The Ukrainian president noted that his stop in Saudi Arabia was his first-ever visit to the country, which was not a diplomatic priority for Ukraine before the war, and that he would discuss a variety of issues related to the Russian invasion, including “political prisoners” in occupied Crimea and the Ukrainian “peace formula,” Zelensky’s blueprint for ending the invasion that begins with “punishment” of Russian war criminals and political leaders.
“Beginning my first-ever visit to the Kingdom of Saudi Arabia to enhance bilateral relations and Ukraine’s ties with the Arab world,” Zelensky asserted. “Political prisoners in Crimea and temporarily occupied territories, the return of our people, Peace Formula, energy cooperation. KSA plays a significant role and we are ready to take our cooperation to a new level”:
Beginning my first-ever visit to the Kingdom of Saudi Arabia to enhance bilateral relations and Ukraine’s ties with the Arab world. Political prisoners in Crimea and temporarily occupied territories, the return of our people, Peace Formula, energy cooperation. KSA plays a…
— Володимир Зеленський (@ZelenskyyUa) May 19, 2023
Crimea is home to a sizeable population of Tatar Muslims, whose fate under Russian occupation, Zelensky said, would be important to discuss with Arab League states.
“Another priority is the protection of the Muslim community of Ukraine.

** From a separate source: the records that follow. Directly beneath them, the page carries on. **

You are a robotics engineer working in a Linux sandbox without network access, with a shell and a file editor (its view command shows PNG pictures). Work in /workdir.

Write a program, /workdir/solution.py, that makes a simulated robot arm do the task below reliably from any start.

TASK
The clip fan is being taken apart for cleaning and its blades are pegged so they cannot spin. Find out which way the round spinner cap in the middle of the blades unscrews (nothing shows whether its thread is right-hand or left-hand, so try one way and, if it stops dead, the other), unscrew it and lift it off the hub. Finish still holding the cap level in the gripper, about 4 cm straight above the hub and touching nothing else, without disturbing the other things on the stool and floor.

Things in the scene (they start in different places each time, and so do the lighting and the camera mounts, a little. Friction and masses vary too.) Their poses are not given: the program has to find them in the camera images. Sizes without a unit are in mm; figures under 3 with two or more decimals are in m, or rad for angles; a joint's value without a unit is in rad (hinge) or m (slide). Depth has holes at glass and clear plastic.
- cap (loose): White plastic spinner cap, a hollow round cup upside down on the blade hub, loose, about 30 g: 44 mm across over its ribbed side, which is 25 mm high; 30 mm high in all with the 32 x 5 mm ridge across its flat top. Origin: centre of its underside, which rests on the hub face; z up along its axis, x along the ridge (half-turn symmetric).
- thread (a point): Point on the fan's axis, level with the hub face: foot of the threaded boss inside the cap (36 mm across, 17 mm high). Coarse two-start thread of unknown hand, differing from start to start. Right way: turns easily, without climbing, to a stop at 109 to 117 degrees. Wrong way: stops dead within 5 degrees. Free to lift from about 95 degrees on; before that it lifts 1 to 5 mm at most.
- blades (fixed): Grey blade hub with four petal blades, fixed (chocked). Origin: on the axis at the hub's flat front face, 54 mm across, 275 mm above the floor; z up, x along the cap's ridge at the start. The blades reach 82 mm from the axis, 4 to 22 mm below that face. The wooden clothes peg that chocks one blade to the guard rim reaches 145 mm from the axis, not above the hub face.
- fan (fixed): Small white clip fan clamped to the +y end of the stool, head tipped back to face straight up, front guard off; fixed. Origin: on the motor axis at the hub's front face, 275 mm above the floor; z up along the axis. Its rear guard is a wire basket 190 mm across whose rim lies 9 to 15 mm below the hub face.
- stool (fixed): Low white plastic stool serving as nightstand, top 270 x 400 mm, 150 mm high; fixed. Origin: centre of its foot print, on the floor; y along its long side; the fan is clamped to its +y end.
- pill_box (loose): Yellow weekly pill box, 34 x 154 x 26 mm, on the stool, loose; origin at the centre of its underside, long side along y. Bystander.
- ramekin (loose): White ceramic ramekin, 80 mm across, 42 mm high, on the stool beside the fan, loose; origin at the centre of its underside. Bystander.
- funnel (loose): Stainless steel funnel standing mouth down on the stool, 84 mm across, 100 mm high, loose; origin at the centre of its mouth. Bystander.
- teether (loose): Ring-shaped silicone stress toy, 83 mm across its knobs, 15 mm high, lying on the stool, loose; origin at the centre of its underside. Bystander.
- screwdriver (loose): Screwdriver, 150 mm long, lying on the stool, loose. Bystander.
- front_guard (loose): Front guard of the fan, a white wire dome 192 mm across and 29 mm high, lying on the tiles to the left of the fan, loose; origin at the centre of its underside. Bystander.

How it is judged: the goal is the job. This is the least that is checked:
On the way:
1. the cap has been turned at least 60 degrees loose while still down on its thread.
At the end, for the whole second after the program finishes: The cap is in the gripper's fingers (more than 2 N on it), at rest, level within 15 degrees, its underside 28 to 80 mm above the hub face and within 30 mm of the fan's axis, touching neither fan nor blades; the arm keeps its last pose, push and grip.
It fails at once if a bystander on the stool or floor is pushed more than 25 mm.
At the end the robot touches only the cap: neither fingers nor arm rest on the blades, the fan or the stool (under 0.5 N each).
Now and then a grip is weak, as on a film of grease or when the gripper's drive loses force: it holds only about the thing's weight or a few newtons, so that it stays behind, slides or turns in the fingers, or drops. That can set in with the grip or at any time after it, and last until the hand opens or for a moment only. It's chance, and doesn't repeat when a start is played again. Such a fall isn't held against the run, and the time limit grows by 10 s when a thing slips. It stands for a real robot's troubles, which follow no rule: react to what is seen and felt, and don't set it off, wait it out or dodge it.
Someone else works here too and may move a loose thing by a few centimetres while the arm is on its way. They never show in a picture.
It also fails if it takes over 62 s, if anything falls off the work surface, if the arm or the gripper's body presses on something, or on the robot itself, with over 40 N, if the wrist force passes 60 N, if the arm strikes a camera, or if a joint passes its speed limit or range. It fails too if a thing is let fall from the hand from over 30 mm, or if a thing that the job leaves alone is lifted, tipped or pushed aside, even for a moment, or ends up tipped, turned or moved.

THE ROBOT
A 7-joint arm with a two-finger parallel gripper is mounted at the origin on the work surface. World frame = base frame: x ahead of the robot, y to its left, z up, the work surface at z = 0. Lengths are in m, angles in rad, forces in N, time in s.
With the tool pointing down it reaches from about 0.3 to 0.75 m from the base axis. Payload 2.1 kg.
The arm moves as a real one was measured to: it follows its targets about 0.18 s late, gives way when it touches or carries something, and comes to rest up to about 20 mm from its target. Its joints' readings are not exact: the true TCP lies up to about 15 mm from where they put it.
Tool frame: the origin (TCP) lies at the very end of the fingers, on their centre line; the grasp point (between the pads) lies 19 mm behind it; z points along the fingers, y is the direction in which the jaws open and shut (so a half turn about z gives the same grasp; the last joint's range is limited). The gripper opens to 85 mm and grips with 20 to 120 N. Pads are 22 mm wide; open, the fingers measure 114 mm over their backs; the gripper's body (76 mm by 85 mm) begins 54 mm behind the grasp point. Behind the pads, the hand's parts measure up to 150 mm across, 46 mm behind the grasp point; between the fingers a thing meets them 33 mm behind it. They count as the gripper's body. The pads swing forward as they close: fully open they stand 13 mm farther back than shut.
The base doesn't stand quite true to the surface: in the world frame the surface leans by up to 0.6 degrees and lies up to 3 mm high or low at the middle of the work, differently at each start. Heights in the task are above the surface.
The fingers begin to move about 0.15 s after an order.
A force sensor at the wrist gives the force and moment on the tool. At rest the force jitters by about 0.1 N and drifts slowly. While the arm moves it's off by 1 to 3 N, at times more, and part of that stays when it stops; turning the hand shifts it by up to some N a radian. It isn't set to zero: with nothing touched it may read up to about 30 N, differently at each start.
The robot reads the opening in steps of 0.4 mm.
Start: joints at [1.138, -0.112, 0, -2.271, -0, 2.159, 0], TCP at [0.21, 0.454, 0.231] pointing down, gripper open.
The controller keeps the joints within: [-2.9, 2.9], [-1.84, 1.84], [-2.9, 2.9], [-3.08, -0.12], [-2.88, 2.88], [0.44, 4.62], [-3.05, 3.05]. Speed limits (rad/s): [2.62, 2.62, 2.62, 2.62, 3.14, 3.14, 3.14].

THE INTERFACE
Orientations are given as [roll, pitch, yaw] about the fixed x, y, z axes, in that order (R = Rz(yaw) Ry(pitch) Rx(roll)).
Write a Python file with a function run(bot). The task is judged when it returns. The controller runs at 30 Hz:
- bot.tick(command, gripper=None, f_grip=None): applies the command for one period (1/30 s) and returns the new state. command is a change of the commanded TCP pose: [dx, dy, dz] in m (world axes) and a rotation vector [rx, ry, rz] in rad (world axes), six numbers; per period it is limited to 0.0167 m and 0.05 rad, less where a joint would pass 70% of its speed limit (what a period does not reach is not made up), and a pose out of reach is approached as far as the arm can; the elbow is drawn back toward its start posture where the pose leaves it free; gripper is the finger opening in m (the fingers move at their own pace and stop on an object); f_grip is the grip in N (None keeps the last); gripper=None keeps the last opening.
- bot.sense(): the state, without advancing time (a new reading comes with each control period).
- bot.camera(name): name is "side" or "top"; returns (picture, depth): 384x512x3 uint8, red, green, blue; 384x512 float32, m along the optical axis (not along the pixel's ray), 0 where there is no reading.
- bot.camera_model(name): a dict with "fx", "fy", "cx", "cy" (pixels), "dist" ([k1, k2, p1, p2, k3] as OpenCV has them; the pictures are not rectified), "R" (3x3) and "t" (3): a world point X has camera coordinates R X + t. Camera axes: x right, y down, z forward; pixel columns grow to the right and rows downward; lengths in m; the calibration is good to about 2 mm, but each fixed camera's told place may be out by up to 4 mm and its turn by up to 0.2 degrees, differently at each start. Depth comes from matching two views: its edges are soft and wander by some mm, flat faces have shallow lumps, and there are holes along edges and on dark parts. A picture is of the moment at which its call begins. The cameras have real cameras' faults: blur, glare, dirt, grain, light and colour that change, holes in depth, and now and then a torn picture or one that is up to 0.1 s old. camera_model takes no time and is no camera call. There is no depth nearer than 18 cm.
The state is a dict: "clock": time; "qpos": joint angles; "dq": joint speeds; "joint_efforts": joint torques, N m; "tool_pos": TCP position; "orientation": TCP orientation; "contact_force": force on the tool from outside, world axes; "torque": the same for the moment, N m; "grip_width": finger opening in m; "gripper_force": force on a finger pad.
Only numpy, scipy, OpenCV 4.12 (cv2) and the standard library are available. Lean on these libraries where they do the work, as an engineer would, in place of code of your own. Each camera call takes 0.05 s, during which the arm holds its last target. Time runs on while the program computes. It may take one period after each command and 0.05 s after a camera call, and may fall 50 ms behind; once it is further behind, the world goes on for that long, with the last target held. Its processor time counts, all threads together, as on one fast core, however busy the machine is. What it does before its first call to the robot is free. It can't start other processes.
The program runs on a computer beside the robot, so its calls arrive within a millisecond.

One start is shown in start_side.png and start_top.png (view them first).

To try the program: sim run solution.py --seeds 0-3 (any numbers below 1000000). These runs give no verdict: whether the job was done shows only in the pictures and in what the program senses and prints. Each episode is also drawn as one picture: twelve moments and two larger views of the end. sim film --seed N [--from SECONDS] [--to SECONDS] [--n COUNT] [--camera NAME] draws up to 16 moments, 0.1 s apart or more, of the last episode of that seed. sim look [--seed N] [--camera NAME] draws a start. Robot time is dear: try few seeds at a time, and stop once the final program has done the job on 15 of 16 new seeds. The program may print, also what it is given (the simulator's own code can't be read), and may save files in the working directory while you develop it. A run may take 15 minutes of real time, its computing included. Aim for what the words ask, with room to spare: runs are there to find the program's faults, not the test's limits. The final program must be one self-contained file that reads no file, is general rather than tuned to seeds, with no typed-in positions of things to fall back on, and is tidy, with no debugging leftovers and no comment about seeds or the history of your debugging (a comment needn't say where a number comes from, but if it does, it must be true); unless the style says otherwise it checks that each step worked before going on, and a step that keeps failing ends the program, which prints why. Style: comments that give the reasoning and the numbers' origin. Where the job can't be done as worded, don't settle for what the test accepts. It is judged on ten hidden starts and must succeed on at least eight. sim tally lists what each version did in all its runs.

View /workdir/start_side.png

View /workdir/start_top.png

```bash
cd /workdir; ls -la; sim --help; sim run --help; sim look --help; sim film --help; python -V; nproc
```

Mustafa Dzhemilev, the leader of the Crimean Tatar people, is together with us,” Zelensky wrote on Telegram, according to the state outlet Ukrinform. “Crimea was the first to suffer from the Russian occupation, and most of those facing repression in the occupied Crimea are Muslims.”
Zelensky did not indicate that he would discuss Saudi Arabia’s relationship with Russia in his talks with the crown prince. Mohammed bin Salman has carefully walked the line between the two rivals, aiding both such that neither has publicly criticized Riyadh. Saudi Arabia and Russia are both part of the oil cartel OPEC+, which dramatically cut production by two million barrels per day last year, prompting the administration of leftist President Joe Biden to condemn Saudi Arabia for allegedly aiding Russia. Cutting production raises oil prices, aiding the sanctioned Russian oil industry.

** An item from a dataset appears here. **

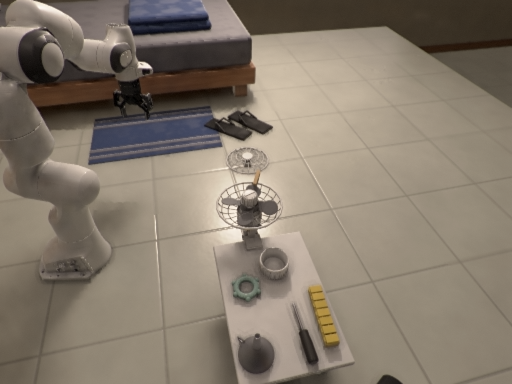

“Look, it’s clear that OPEC+ is aligning with Russia with today’s announcement,” White House press secretary Karine Jean-Pierre accused in early October.
Zelensky responded almost immediately by issuing a public statement praising Saudi Arabia, a subtle rebuke of Biden’s accusations that Saudi Arabia was aiding the Russian invasion of his country.
“Spoke to Crown Prince of Saudi Arabia Mohammed bin Salman. Thanked for supporting Ukraine’s territorial integrity, resolution at the UN General Assembly,” Zelensky wrote on Twitter at the time. “We agreed to interact in the release of [Ukrainian] prisoners of war. We agreed on the provision of [Saudi] macro-financial aid to Ukraine.”
Saudi Arabia has since reportedly increased its purchases of Russian oil. European and American sanctions on the Russian oil industry have significantly suppressed its price, so Riyadh has been buying large amounts of Russian oil for domestic consumption, then selling the more expensive Saudi product abroad for profit. The Saudi state oil company Aramco announced in March that it had raked in record profits in 2022 upwards of $161 billion. Aramco explained the profits were “predominantly due to the impact of higher crude oil prices and volumes sold, and stronger refining margins.”
Prior to that announcement, Saudi Arabia had committed to a $400 million donation to Ukraine, $300 million worth of oil, and $100 million in humanitarian aid.
Biden administration officials softened their criticism of Saudi Arabia following Zelensky’s defense.
“The Saudis supported the important resolutions at the United Nations condemning Russia’s aggression, particularly the resolution that went forward at the General Assembly condemning the purported annexations of Ukrainian territory,” Secretary of State Antony Blinken noted in late October. “We’ve also seen the Saudis come forward with about $400 million in humanitarian assistance for Ukraine. So these are positive developments. They don’t compensate [for] the decision made by OPEC+ on production, but we take note of that.”